My Own Story of Indoctrination and Unlearning
Last Saturday, at the BOISE LIBRARY “READ IN,” I was honored to raise my voice with hundreds of others who value our freedom to read what we want and to protect the content that is allowed in our public libraries.
Here is what I shared ….
My journey as an equal rights warrior began in an American literature course when I was a college sophomore at Miami University in Oxford, Ohio. An entitled white student at a prestigious university, I glanced through the syllabus of my 19th Century American Literature course only to discover the list of authors was predominantly women.
Without a single critical thought, I raised my hand, and once called on, asked my professor, “Dr. Bauer, had I wanted to sign up for a women’s studies course, I would have…” The class was silent.
Unaffected by my question, Dr. Bauer, a tall silhouette framed by the bright light of the window behind her, leaned against her desk and said, “And what gave you the impression that all 19th century authors were men?”
Despite the sting of my own ignorance and the heat of embarrassment that burned on my cheeks, her matter-of-fact question got me thinking.
Indeed, what had given me that impression?
Answer: Indoctrination? I had a very good public school education that did very little to share life, history, health, or literature from the lived experiences of women, people of color, and people who are LGBTQ. I had great teachers and great classes in my top notch public schools, but they still didn’t always include a diverse world view.
I was taught about the founding fathers, but I wasn’t told they owned slaves. I was taught the Thanksgiving story, but not the Trail of Tears and genocide of indigenous people. I learned about Abraham Lincoln, but not the Great Compromise deeming Blacks as ⅗ of a person, nor about lynching or Jim Crow. I was taught nothing about “redlining,” the Government’s practice to segregate and deny property ownership to people of color. I learned about the Civil War but not the Confederate Cornerstone Speech that used Christianity to justify slavery.
I started taking a diverse schedule of classes including women’s and ethnic studies classes; the more I learned, the more I realized what it meant to be able to test into a good college on a mainstream curriculum, but not fully grasp my own importance on the planet and my own rights as a woman.

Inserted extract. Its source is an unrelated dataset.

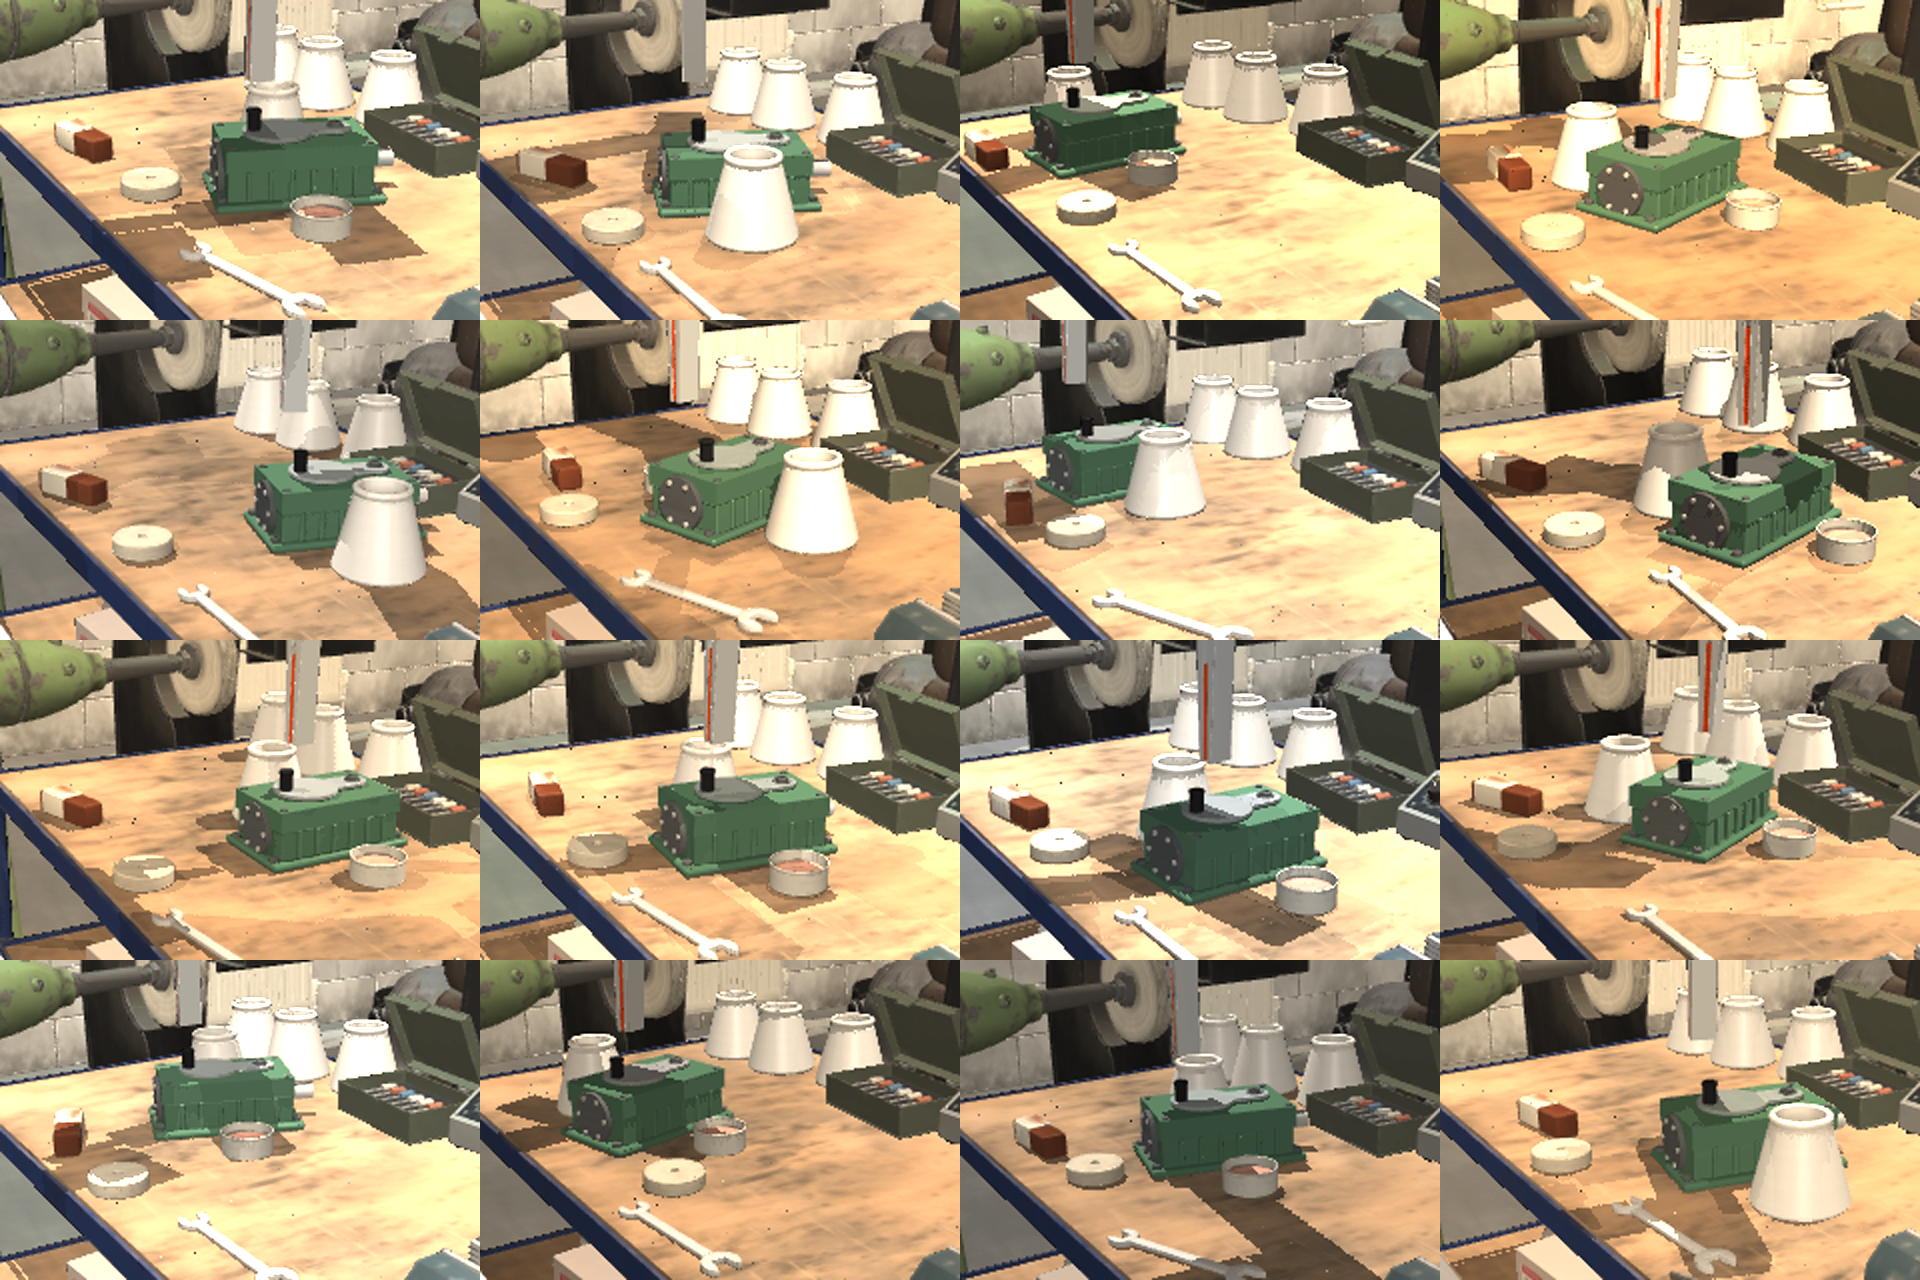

I devoted my adult life to higher education. I have seen first hand the positive impacts of creating an inclusive and diverse curriculum. To see yourself in literature and history books is powerful. To be able to share your own story and control your own narrative is power.
“Silence is the ocean of the unsaid, the unspeakable, the repressed, the erased, the unheard,” writes Rebecca Solnit in her essay called Silence and Powerlessness Go Hand in Hand. “It surrounds the scattered islands made up of those allowed to speak and of what can be said and who listens.”
Many of the bills passed by the legislature these past few years have taken rights away from women, people of color and the LGBTQ community: bills that have the affect of silencing and removing identity and rights. And these past years have felt heavy, dark, and dehumanizing for a lot of Idahoans.
Solnit reminds us that “words bring us together, and silence separates us.” She likens stories to the root system of aspen trees that become more stable and strong through a combined root system so they “can’t so easily be blown down in the wind — Stories and conversation are like those roots.”
So as legislators and those who are afraid that “their way of life” is being threatened, try to censor and take away our rights to read what we want, to be who we are, to speak the truths of our own experiences, RESIST!
Raise your voices and share your stories and gather strength from each other in the fight to ensure that every human being can be who they are and live the life they choose and show up on a library shelf or in a literature course.
In her book Talking Back, bell hooks states, “true speaking is not solely an expression of creative power; it is an act of resistance, a political gesture that challenges politics of domination that would render us nameless and voiceless. As such, it is a courageous act — as such it represent a threat. To those who wield oppressive power, that which is threatening must necessarily be wiped out annihilated, silenced.”
But there’s hope from hooks: “Moving from silence into speech is for the oppressed, the colonized, the exploited, and those who stand and struggle side by side a gesture of defiance that heals, that makes new life and new growth possible. It is the act of speech, of “talking back,” that is no mere gesture of empty words, that is the expression of our movement from object to subject — the liberated voice.”
Lift your voices together, stand proudly and courageously in community to take back the freedoms those in office would take and protect the ones we still have.
We cannot allow extremist conservative lawmakers to pass laws that deny the existence of women, people of color, or the LGBTQ community or even put them on the back shelf or under lock and key. To do so, is to dehumanize and objectify. And we all know it is much easier to commit an act of violence against an object.
I promise to continue to lift my voice along with yours. We will fight for our shared humanity together.